In a sudden, wild rage he crumbled the newspaper in his palms, and threw it into the wall. Blistering fireworks over the Manhattan isle illuminated the office, and Marshall's eye caught a different headline, an unread headline. He picked the paper back up and read the short article before ripping it and stuffing it in his pocket. Marshall pulled out stationary, quickly wrote a letter, put it in an envelope, which he brought up underneath his finely groomed mustache to seal, and addressed it to his father, "PRESIDENT & CEO of Trojan Railroads: Wyatt Kaleb Troy III"

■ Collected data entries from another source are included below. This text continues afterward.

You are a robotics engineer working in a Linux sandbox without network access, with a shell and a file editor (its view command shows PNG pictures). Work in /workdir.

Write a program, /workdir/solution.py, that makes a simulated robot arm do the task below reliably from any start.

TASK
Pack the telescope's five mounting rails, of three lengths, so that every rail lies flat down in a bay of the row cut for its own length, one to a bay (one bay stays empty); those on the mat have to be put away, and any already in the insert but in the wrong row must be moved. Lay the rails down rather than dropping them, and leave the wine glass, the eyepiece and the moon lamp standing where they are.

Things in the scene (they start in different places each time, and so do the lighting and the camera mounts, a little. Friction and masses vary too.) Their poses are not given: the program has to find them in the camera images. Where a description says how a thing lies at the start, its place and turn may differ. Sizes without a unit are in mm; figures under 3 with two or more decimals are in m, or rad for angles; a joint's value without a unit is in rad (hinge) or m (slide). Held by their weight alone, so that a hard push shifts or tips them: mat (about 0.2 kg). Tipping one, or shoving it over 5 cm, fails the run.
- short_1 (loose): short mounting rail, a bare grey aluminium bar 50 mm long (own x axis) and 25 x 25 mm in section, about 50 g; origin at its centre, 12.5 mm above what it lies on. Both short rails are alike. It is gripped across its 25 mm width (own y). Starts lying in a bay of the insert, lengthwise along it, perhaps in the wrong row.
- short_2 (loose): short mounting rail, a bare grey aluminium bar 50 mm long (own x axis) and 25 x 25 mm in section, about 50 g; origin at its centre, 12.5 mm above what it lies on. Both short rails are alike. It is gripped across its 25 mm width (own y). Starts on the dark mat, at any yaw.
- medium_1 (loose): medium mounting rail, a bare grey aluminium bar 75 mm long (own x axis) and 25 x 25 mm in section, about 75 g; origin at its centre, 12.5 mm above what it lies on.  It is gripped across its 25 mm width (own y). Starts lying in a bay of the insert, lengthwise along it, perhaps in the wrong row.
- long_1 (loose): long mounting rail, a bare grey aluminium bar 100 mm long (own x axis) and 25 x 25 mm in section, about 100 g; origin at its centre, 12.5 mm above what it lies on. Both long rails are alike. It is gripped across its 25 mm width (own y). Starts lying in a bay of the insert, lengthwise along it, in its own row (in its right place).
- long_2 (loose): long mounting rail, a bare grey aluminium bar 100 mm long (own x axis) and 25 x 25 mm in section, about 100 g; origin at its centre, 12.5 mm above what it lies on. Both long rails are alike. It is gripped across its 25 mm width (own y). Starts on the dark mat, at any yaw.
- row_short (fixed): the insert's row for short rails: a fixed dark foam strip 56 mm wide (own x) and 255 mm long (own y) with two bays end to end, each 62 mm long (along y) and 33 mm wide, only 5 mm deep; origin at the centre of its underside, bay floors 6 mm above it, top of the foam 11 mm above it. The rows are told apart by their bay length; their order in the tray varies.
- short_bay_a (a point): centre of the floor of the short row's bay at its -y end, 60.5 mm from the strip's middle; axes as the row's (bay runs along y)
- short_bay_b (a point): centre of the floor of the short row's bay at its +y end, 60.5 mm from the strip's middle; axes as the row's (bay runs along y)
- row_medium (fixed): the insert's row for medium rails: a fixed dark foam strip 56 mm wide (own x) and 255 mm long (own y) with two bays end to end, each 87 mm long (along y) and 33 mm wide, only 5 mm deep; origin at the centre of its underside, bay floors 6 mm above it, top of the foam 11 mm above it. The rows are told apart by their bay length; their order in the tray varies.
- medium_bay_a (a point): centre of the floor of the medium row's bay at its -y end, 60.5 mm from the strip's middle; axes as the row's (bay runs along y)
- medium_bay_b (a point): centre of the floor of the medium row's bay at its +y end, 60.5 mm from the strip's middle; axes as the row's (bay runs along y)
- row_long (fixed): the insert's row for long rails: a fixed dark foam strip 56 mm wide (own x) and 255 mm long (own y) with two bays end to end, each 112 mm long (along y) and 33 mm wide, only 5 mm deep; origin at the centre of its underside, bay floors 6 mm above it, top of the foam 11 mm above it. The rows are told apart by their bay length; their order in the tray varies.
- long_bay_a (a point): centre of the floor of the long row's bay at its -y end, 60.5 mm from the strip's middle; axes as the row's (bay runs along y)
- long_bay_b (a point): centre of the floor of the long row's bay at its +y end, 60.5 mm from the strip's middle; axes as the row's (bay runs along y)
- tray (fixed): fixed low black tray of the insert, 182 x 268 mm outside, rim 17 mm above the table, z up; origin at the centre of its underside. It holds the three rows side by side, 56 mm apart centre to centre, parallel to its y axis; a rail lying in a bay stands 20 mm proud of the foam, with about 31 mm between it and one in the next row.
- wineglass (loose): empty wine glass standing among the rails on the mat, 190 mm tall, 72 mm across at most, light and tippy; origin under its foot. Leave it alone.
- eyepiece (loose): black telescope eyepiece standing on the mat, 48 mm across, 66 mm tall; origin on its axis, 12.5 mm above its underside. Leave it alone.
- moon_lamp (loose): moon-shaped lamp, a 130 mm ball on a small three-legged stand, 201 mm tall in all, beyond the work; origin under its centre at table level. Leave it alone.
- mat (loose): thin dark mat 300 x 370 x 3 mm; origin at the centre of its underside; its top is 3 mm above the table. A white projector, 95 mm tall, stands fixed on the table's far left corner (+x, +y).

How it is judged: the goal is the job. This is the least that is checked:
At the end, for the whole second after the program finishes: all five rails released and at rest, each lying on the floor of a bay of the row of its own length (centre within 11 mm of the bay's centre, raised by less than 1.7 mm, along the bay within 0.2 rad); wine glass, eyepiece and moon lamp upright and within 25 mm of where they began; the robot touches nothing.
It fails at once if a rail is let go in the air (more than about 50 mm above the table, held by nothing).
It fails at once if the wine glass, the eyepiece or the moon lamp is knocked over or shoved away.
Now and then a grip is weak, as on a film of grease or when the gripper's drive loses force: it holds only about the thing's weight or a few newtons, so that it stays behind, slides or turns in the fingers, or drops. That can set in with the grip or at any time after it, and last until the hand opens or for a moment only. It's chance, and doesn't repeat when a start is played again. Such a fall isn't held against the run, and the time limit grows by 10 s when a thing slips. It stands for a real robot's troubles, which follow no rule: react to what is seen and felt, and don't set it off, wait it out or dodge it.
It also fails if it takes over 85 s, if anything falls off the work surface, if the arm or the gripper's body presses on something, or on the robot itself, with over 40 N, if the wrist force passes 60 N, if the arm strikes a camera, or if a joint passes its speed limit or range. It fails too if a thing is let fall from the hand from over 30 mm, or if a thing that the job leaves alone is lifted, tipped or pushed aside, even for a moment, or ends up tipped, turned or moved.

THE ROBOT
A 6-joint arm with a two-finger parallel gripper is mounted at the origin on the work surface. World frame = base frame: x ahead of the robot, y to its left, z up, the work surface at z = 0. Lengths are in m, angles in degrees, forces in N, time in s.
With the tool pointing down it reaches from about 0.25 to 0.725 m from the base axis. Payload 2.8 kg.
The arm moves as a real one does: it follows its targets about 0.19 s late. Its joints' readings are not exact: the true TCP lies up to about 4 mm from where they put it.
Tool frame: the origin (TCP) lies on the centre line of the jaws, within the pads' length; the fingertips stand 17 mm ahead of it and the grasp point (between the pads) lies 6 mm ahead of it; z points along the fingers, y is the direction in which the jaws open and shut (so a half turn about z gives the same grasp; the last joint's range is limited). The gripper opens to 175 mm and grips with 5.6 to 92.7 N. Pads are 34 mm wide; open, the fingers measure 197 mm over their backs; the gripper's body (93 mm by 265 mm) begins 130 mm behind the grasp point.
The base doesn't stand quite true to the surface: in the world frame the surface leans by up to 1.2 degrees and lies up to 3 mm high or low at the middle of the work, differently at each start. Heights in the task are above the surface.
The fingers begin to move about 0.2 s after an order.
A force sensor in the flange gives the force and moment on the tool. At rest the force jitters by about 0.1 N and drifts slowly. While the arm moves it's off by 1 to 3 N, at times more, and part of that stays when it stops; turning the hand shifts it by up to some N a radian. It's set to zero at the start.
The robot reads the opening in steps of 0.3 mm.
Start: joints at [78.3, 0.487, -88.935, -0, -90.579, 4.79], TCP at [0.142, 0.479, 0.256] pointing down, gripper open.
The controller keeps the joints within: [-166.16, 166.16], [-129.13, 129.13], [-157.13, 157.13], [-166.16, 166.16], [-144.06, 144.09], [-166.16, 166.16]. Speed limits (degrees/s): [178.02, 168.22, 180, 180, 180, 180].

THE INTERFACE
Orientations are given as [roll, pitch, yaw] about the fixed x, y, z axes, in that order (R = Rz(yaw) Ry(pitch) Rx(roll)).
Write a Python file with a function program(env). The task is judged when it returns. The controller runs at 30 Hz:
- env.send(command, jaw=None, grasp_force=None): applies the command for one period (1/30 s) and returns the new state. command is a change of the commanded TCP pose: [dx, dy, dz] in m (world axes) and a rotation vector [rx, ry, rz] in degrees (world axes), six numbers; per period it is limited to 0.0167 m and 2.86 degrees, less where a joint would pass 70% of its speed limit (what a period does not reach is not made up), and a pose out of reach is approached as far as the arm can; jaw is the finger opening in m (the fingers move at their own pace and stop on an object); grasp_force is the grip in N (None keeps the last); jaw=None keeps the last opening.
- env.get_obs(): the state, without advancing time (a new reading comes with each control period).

Marshall Troy left the note on the desk, and his office never to return. He boarded the Boston Post Railway and took the 8:00 PM Trojan Bullet Express Train for Appomattox, VA...
Appomattox, VA
The tents stood pointlessly around the town. Ira leaned over, picked up the rest of his bags, and stopped laughing. The men were tired. Corporal Walker was lying in the empty cot, allowed to keep laughing by the tightly made bed beside him. Ira's time was up. Even though he was one of the only soldiers who wanted to stay, he was the one who was leaving. Ira was a stout man, always sharing a grin, even in the hardest days of the war. His eyes were as round as his cheeks and bluer than the morning sky. Just by looking at him you would never be able to tell he was one of the deadliest shots in the country.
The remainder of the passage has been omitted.